Всеобщее оживление, суета. Все поднялись и расступились. Мужчины с лицами цвета темного дерева и лохматыми гривами отошли в сторону. Женщины с золототкаными оборками и в драных лохмотьях испарились. Дети разбежались.

Вслед за своим силовым полем наконец появилась и сама drabarni. Выглядела она совсем не такой, какой представляла ее Минна, — старухой без возраста и зубов, морщинистой, как печеное яблоко. Рупа Вана оказалась молодой женщиной с породистым лицом, глазами, похожими на разлет черных перьев, и полным, чувственным ртом. На ней был пунцовый платок, повязанный очень высоко на голове; он придерживал пышные волосы, превращаясь в подобие алой диадемы.

Тони уже вскочил на ноги и вытянулся по стойке смирно. Он опять затараторил, выплевывая фразу за фразой на цыганском и даже не давая себе времени перевести дух. Рупа не сводила глаз с пришельцев. Сам ее взгляд низводил их до уровня нежеланных чужаков.

Наконец, одним жестом остановив словесную акробатику Тони, она уселась по другую сторону костра.
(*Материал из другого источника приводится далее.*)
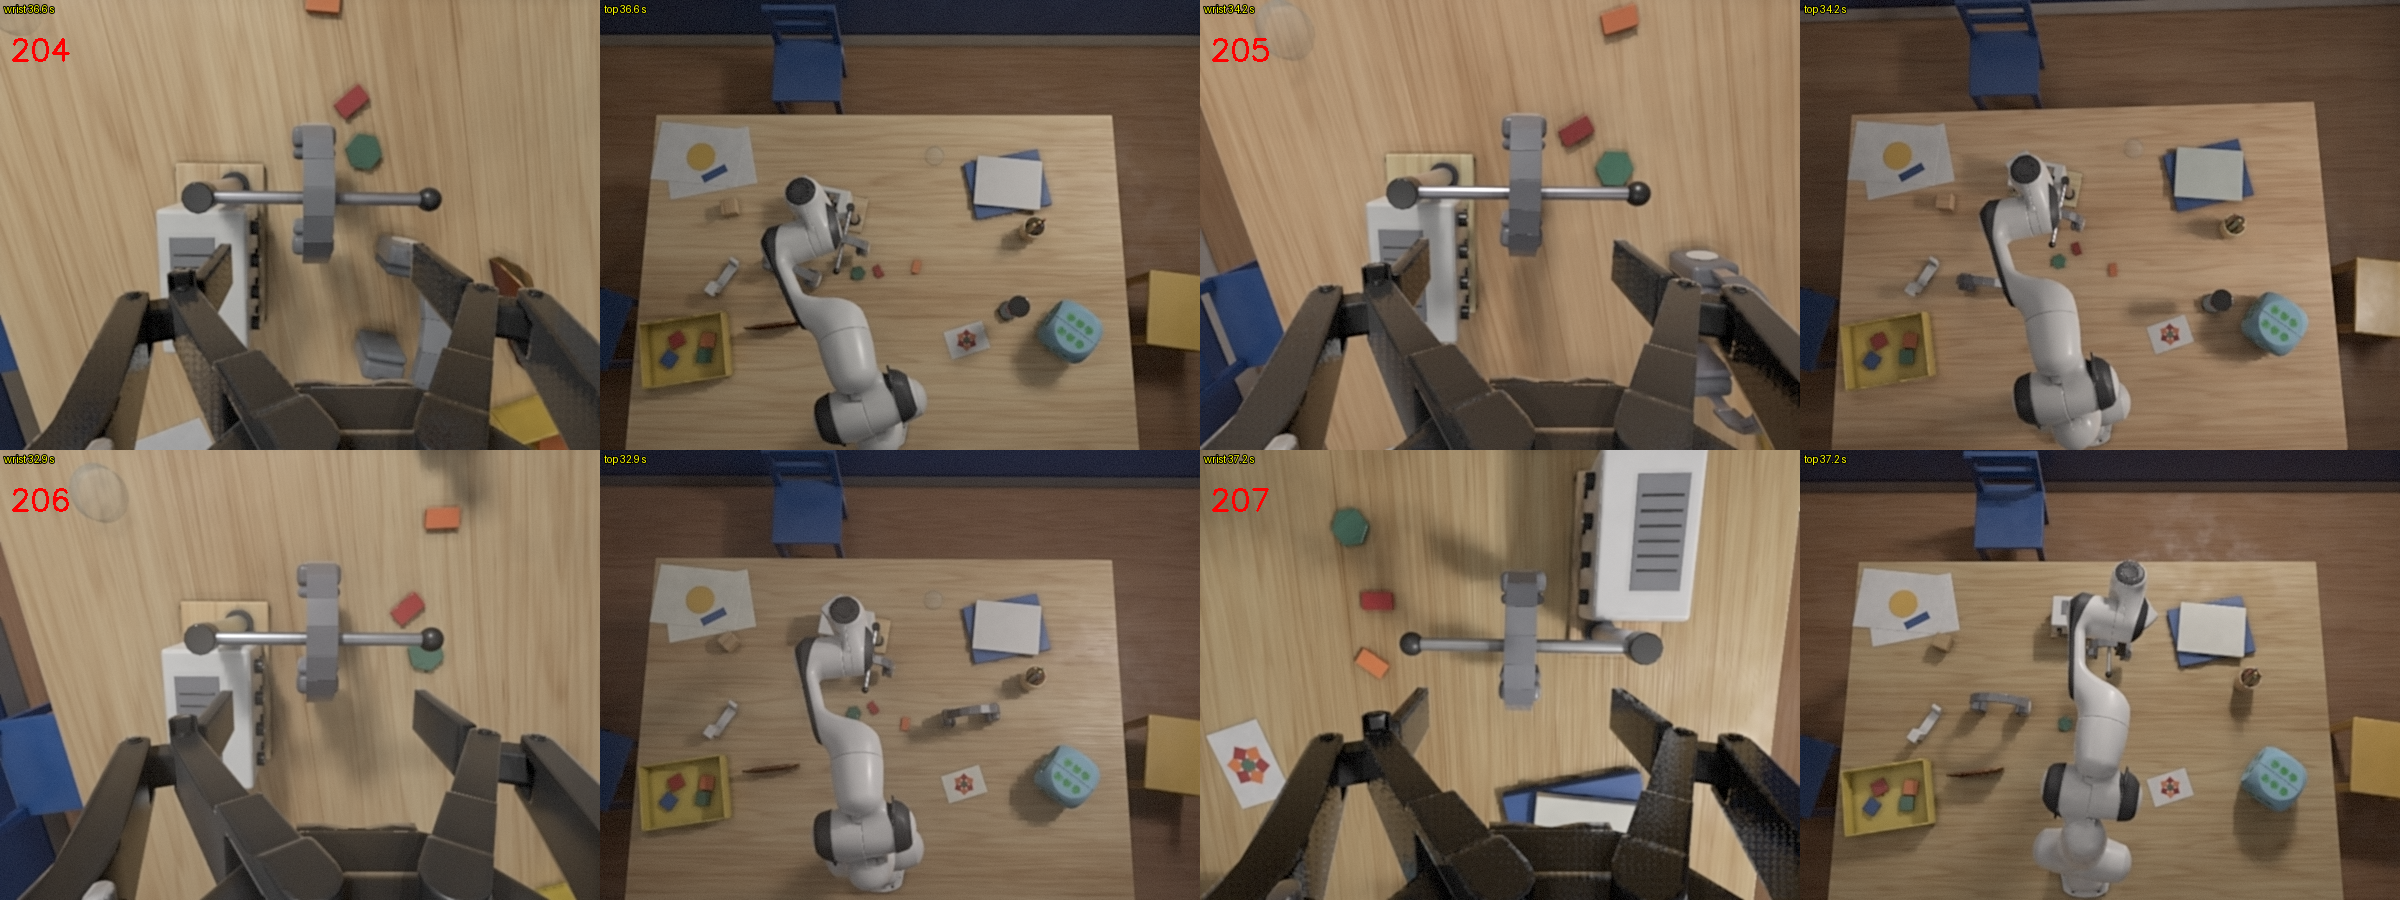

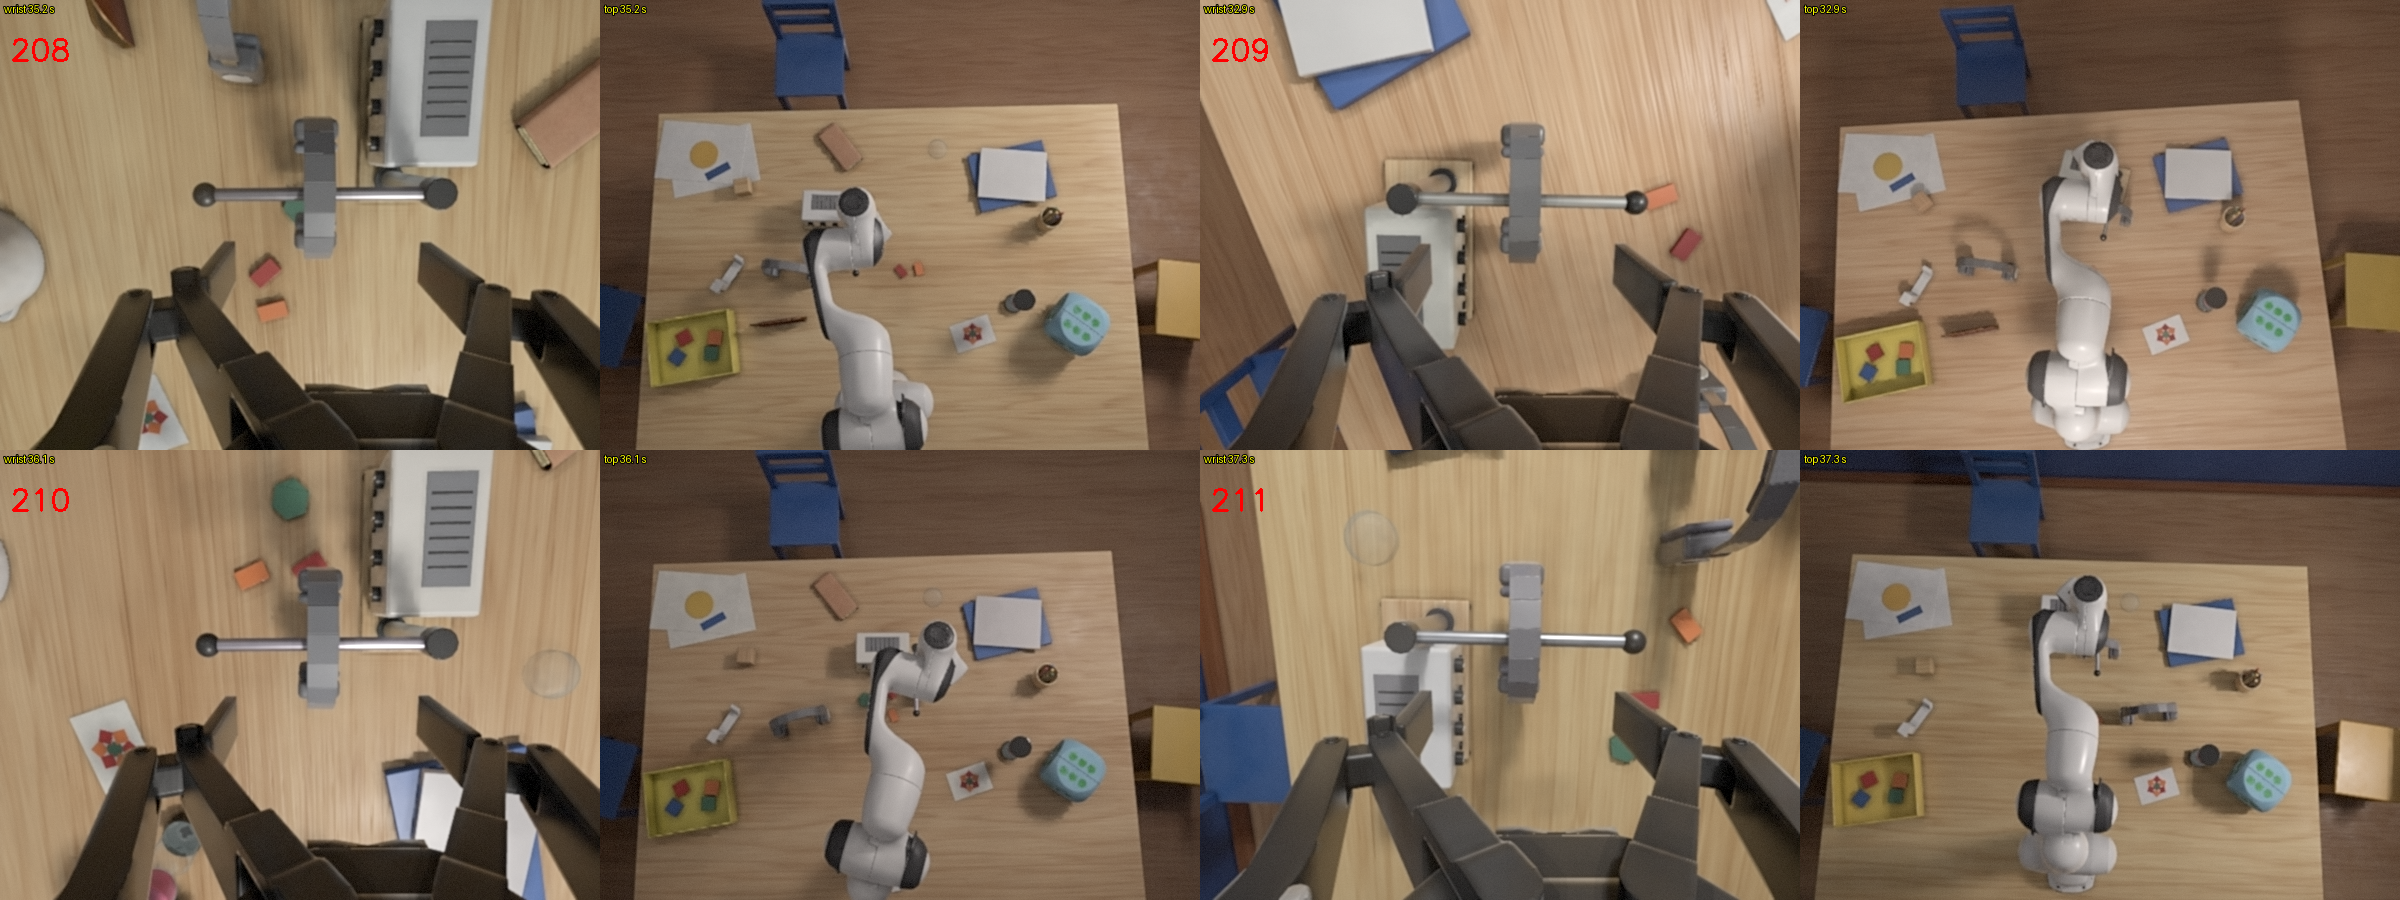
Все так же молча запустила руку за корсаж и достала курительную трубку, длинную, как вязальная спица. Новый нырок в корсаж и новая добыча: кожаный кисет с табаком.

Не торопясь, она набила трубку, потом голой рукой достала из огня уголек и раскурила ее. Затягиваясь табаком, она, поджав губы, оглядела черными гагатовыми глазами троих гадже.

И наконец заговорила на чистейшем немецком без малейшего акцента:

— Вы проделали долгий путь, чтобы увидеть меня. Надеюсь, ваши вопросы того стоят.

140

Симон плохо себя чувствовал. Эта бесконечная поездка на машине довела его до дурноты. Целую ночь его болтало как в люльке, и в результате эти уходящие за горизонт поля, расстилающиеся под луной, словно море, связались в сознании с охватившим его беспредельным унынием. И конца-края этому он не видел.

И вот теперь в погоне за очередным вымыслом они сидели в компании каких-то грязных оборванцев, попивая настойку крапивы или чего-то в этом роде. Единственным приятным сюрпризом оказалась их оракул. По-настоящему красива. Дикая брюнетка, подобная выстрелу и наводящая на мысли о волшебнице Цирцее. Но в остальном…

Они явились сюда в поисках Наноха, цыганского чудища, призванного отомстить за преследуемые, стерилизованные, истребленные семьи… Предполагается, что этот мрачный голем и есть искомый Мраморный человек? Человек, способный извлечь эмбрионы из женщин, к которым невозможно подступиться, убийца, способный завлечь своих жертв в любой уголок Берлина, а потом скрыться вплавь? Одно совершенно не вязалось с другим.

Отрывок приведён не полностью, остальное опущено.